After a few months, Dovid’s efforts began to bear fruit, and he sent a respectable sum of money to Yankel’s bank account in Kovno to be distributed to his wife and family. Yankel, however, had different plans. He kept almost the entire sum for himself, while allotting only a fraction of the cash to Dovid’s wife and family. They, in turn, dejectedly, falsely assumed that Dovid was still not able to make ends meet.
A few months went by and Dovid’s wife received a letter from him assuring her that things were going well and soon he would be able to move the entire family to the United States. “Meanwhile,” he concluded, “I am sure that the sums you are receiving enable you to live in extreme comfort.”
Dovid’s wife was flabbergasted. She had hardly received enough to feed her family!
She ran to the Kovno Rav, Rabbi Isaac Elchonon Spector, and cried her heart out.
“Yankel is cheating us! My husband is sending him a fortune, but he is giving us a pittance!”
Immediately, the Rav summoned Yankel to his study,
“Is it true,” asked Rabbi Spector, “that you were supposed to give the monies received to Dovid’s wife?”
“Yes,” the man declared smugly. “But I was allowed to take my fair share.”
And what were you supposed to give her?” the rabbi asked, almost incredulously.
“Dovid told me, ‘Give her what you want.’ So,” he continued, a broad smirk on his face, “I took 90 percent of the money and gave her what I wanted. And that was 10 percent.”

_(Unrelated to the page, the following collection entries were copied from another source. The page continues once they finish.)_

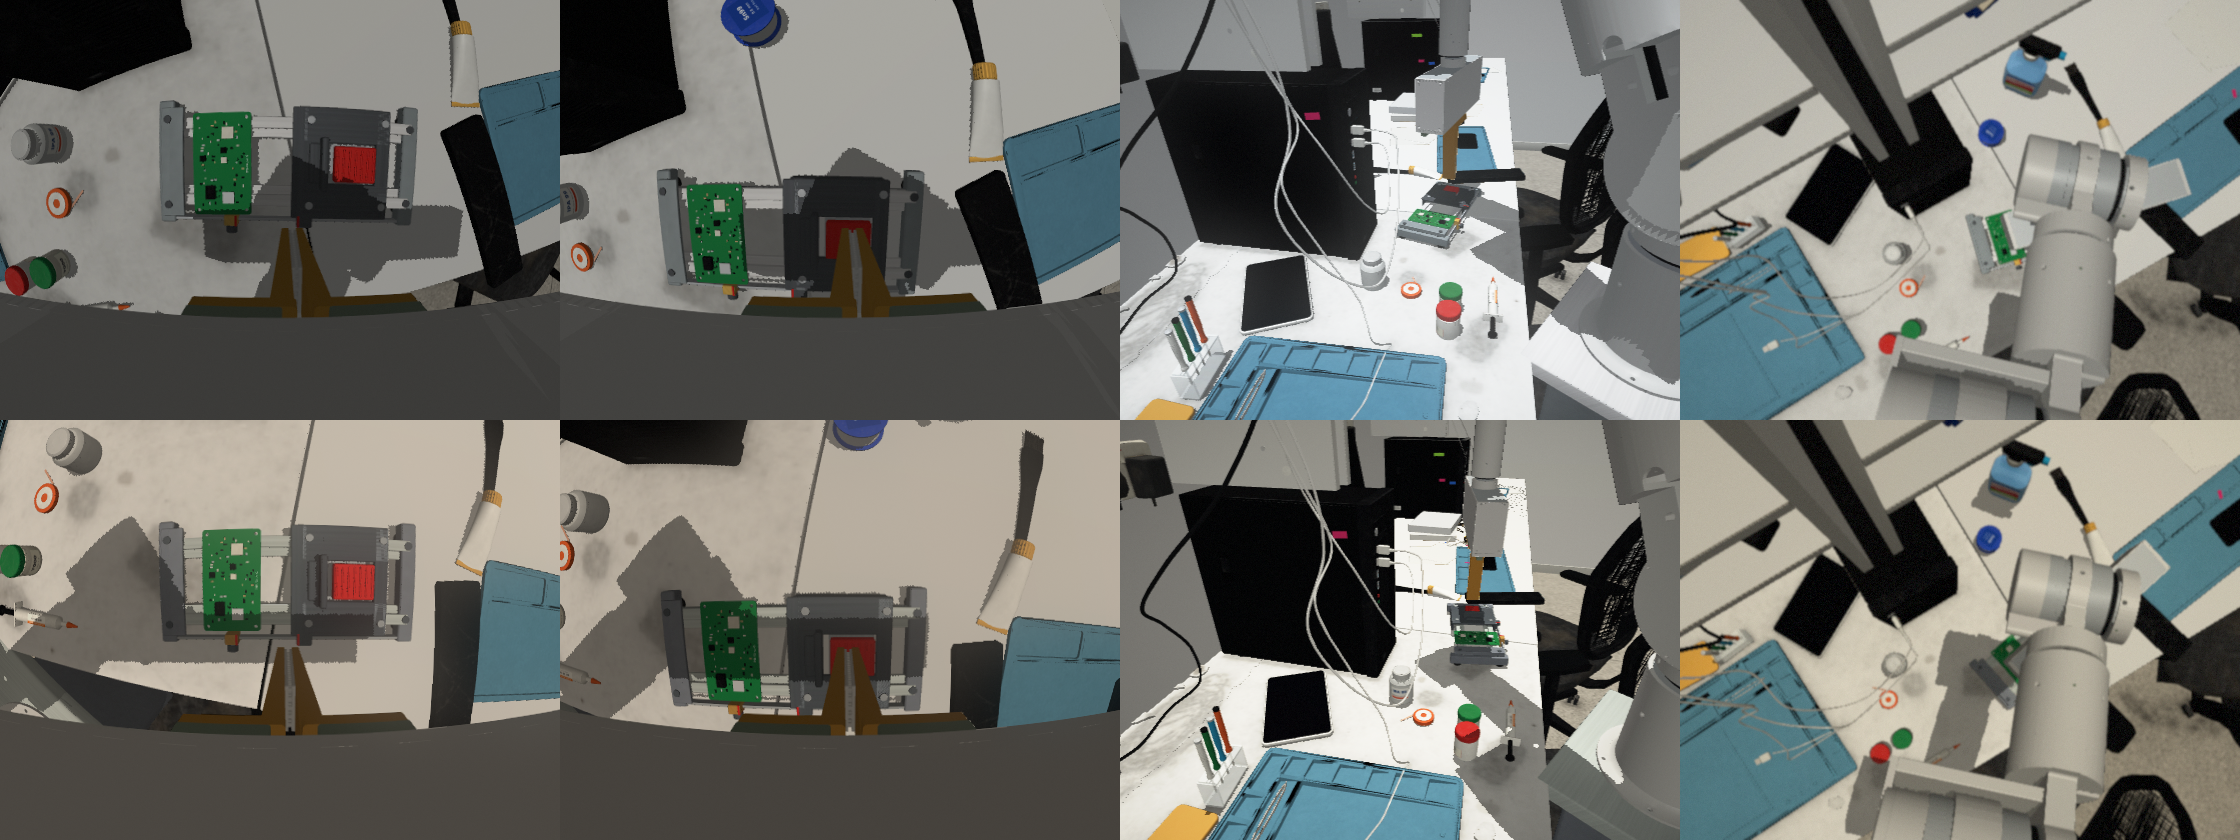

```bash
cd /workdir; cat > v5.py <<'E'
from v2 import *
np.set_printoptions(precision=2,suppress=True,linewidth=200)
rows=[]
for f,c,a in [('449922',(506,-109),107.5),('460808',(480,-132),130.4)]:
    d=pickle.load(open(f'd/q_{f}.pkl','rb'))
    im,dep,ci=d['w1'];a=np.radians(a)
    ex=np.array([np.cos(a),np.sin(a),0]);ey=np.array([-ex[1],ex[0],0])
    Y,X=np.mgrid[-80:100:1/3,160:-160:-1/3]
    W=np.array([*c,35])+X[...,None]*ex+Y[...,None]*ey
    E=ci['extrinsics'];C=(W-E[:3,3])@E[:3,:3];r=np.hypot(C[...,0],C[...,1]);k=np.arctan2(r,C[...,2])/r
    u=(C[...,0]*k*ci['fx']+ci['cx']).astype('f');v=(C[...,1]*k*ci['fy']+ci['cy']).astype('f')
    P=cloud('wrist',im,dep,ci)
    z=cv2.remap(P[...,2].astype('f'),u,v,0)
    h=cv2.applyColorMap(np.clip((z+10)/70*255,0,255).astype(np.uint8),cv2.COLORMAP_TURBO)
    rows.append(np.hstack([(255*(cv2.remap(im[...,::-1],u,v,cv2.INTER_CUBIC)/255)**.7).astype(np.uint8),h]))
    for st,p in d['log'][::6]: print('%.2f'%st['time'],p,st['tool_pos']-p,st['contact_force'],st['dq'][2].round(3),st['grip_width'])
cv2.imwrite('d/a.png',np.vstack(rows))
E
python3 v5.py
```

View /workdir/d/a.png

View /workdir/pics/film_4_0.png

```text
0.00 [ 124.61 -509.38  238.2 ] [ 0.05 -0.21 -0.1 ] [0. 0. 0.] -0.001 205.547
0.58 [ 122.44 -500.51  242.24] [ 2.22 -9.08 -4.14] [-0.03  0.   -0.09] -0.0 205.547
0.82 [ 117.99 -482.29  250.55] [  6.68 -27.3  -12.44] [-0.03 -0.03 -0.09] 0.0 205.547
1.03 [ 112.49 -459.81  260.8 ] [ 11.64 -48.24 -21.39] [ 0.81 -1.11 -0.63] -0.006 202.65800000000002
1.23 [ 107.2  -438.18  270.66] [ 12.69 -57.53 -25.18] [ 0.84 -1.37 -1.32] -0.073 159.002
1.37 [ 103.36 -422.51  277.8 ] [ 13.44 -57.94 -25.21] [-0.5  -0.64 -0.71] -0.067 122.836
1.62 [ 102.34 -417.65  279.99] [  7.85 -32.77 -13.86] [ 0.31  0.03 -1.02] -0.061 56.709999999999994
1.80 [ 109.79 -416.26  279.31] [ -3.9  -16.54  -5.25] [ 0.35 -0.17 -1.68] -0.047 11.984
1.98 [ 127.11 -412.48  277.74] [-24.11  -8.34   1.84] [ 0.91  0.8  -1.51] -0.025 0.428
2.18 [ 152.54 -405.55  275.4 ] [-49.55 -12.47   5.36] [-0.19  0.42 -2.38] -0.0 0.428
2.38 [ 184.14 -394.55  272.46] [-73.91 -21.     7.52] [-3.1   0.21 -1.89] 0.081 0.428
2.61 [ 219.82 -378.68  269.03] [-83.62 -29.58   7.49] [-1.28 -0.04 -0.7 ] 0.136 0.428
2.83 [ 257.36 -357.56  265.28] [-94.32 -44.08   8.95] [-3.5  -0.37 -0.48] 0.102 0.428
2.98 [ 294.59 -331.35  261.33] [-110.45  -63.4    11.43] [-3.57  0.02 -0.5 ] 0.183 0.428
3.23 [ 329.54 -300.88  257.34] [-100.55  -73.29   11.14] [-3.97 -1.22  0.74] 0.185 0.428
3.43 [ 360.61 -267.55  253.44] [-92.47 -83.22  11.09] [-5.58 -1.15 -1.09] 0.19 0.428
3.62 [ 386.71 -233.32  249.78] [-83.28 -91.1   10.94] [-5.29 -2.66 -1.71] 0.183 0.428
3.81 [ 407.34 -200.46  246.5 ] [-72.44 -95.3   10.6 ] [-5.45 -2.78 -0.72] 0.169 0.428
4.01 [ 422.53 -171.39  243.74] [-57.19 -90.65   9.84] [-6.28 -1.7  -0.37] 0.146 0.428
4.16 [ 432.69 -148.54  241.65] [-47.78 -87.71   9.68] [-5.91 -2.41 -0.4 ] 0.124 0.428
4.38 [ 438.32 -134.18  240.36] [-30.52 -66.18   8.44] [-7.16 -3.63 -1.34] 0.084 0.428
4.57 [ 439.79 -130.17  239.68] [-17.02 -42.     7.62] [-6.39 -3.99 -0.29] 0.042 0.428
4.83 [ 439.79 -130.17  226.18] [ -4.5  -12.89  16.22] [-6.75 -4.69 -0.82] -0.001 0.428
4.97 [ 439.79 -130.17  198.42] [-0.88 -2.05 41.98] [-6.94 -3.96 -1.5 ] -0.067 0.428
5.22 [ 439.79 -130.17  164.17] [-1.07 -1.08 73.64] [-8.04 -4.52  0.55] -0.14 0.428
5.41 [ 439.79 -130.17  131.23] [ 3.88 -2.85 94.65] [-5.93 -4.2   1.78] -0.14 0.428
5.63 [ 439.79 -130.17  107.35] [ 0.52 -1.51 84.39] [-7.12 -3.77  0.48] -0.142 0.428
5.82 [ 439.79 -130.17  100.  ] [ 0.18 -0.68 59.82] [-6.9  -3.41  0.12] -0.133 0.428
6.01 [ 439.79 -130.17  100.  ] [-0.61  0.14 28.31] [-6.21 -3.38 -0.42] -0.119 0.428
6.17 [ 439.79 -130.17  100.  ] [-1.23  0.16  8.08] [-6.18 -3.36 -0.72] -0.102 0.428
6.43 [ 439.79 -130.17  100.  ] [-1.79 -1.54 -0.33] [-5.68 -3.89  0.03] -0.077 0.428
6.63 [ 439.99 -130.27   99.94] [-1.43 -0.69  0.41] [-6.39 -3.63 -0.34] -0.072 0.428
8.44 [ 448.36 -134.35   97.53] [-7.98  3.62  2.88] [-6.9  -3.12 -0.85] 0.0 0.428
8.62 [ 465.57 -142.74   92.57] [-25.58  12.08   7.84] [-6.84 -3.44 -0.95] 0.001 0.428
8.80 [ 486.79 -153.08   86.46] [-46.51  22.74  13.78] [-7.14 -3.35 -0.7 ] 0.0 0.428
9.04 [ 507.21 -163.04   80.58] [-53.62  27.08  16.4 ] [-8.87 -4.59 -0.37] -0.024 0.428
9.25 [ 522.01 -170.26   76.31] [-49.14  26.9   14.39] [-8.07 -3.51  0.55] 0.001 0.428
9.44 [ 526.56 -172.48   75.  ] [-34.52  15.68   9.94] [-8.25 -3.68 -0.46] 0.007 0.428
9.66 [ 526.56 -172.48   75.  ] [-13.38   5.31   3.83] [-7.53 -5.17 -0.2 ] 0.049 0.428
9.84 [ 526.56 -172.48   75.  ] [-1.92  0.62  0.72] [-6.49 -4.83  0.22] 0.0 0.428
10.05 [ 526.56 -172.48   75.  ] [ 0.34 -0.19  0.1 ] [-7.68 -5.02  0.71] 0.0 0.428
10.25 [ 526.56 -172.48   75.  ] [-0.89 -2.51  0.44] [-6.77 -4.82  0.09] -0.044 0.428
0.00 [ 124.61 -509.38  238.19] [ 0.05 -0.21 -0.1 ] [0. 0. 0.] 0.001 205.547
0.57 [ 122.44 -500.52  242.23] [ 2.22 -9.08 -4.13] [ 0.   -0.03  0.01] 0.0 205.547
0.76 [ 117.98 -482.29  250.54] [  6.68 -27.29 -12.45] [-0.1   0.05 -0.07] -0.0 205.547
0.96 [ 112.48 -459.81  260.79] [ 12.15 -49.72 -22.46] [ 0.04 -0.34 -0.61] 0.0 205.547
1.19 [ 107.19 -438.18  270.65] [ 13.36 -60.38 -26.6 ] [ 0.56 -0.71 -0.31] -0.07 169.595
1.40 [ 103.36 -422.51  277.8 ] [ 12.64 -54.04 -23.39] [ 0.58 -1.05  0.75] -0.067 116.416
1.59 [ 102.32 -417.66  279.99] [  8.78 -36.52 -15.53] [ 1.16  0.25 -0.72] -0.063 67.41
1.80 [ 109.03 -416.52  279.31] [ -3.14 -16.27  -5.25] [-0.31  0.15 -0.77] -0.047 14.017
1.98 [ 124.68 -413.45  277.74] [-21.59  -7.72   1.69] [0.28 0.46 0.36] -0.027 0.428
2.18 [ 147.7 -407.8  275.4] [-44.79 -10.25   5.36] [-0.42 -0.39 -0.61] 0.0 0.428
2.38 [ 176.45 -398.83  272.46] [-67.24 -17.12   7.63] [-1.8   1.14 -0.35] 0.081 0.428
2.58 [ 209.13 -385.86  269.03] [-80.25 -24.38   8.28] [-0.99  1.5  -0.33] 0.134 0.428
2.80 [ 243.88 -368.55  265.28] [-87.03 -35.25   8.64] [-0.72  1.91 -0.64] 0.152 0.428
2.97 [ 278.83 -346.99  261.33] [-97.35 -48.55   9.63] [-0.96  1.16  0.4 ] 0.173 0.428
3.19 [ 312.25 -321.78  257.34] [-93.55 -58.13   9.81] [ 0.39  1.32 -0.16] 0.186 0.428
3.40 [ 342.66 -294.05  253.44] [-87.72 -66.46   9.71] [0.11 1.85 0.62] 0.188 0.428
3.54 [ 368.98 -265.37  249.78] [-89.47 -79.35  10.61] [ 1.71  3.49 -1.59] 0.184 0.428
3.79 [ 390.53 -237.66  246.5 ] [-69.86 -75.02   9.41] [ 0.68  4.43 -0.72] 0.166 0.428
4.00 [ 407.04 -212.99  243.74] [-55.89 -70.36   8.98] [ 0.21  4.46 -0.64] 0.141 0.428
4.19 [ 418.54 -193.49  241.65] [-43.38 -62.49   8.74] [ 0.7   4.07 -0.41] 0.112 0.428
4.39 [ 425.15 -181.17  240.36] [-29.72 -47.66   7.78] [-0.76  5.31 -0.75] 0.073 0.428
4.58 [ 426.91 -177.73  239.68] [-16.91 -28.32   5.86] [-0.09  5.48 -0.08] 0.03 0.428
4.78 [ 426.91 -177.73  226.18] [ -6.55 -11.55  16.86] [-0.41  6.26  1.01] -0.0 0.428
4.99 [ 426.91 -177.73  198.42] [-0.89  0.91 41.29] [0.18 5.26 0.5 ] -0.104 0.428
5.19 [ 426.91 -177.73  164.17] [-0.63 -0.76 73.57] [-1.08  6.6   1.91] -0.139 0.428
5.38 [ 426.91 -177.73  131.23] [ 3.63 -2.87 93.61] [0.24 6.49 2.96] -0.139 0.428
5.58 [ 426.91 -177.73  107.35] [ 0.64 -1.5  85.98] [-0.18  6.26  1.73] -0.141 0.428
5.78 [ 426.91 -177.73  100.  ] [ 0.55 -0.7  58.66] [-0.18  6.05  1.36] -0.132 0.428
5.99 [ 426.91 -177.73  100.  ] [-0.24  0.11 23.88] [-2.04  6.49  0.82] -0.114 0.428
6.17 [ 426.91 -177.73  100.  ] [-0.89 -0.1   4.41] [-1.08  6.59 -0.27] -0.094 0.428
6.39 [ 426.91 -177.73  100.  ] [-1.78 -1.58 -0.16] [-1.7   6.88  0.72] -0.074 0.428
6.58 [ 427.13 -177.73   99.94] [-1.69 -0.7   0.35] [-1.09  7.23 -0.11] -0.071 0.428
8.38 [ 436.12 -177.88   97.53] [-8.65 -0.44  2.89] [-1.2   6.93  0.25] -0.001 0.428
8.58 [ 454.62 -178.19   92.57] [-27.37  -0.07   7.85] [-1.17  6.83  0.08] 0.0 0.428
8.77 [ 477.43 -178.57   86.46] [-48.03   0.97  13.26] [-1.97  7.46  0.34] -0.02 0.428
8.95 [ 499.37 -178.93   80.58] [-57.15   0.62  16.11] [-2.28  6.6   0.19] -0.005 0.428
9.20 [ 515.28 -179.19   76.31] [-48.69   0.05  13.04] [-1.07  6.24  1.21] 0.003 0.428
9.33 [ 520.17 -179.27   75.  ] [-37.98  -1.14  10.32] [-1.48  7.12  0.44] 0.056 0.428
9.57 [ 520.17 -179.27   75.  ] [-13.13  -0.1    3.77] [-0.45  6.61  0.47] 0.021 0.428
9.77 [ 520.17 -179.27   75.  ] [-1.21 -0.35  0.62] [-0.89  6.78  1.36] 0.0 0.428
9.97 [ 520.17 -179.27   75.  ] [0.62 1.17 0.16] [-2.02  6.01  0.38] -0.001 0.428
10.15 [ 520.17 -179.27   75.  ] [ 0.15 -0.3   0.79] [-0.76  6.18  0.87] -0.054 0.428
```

Immediately Rabbi Spector stood up and asked the man to repeat himself. “Can you repeat yourself? What did Reb Dovid tell you to give her?”
“He told me to give her exactly what I want.”
“Good,” declared Rabbi Spector, knowing fully what Dovid’s true intention was.
“As Rabbi of Kovno, I command you to give her the ninety percent portion that you had kept for yourself.”
“But why?” stammered the man.
“Because that is exactly what you want. You are to give her exactly what you wanted!”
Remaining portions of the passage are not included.